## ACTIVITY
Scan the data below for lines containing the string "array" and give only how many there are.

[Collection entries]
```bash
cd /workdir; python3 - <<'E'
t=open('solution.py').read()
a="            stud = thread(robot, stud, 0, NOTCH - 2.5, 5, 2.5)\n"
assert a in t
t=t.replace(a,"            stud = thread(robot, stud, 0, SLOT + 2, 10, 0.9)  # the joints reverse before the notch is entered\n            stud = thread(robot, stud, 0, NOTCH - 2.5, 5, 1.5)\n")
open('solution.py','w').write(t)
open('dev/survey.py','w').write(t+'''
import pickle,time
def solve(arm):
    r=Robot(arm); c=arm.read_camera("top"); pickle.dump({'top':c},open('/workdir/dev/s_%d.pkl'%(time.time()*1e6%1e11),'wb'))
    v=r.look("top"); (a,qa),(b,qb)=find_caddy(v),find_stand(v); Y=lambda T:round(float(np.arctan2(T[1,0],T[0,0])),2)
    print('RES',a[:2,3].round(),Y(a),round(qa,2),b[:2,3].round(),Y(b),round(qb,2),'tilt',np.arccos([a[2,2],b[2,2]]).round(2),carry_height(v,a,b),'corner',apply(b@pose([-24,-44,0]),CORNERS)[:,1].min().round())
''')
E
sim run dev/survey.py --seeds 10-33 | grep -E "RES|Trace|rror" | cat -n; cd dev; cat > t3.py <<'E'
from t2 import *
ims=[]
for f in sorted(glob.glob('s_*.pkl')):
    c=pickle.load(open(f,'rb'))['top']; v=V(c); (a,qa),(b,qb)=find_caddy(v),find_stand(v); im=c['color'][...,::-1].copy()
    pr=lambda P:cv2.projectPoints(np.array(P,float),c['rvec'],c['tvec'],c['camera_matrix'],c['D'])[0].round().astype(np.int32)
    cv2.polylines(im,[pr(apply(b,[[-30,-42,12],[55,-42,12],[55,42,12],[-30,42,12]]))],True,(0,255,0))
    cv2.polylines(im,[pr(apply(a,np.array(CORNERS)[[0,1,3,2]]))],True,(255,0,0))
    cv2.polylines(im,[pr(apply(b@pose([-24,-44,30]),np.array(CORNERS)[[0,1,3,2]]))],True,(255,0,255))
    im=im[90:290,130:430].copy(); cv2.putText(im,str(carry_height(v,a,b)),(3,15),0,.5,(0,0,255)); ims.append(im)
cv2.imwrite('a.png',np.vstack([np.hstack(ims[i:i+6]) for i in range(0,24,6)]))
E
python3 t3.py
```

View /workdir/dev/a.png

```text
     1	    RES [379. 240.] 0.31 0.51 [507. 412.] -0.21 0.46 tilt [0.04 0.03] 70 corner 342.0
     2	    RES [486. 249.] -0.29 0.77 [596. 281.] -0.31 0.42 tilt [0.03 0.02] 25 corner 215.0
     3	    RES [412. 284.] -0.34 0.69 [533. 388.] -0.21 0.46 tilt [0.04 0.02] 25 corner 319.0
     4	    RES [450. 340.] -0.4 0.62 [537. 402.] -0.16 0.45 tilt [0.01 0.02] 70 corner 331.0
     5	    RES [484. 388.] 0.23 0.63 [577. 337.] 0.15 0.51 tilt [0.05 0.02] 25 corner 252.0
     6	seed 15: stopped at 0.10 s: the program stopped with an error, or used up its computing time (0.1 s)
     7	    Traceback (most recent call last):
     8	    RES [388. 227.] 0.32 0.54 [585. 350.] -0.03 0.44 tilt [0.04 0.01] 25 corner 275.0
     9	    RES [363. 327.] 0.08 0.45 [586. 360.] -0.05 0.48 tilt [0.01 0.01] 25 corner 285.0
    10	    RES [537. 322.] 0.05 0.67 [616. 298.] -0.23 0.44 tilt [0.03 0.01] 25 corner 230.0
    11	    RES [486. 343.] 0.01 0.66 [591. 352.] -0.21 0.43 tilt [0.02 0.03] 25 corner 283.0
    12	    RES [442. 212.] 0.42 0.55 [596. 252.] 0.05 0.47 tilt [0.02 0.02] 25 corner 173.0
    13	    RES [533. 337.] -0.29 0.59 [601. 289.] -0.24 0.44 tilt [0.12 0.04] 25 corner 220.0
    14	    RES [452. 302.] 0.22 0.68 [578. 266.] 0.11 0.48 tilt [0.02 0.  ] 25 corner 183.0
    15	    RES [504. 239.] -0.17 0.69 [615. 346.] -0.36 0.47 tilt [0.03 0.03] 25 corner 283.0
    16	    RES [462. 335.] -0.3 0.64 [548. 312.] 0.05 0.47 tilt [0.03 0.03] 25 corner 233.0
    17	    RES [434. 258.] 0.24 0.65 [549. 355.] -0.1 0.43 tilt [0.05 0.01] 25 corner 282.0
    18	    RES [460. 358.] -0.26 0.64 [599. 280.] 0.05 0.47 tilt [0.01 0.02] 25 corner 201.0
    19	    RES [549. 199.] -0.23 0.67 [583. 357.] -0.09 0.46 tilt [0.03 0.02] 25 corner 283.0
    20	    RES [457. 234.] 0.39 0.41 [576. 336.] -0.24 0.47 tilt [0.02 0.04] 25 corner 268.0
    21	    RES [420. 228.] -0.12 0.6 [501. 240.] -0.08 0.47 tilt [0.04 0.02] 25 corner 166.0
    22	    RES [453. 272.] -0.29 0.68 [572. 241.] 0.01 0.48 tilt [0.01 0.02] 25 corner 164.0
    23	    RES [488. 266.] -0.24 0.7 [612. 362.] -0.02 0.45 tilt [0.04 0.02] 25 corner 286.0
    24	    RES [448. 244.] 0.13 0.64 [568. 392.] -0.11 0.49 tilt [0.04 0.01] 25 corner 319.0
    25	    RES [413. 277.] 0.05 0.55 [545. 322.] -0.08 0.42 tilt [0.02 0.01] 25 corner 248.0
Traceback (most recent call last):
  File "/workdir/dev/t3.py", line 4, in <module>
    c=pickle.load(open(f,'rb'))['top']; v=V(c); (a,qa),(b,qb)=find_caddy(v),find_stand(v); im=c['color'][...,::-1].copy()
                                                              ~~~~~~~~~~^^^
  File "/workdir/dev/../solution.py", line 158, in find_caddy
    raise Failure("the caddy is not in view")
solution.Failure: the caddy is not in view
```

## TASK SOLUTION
3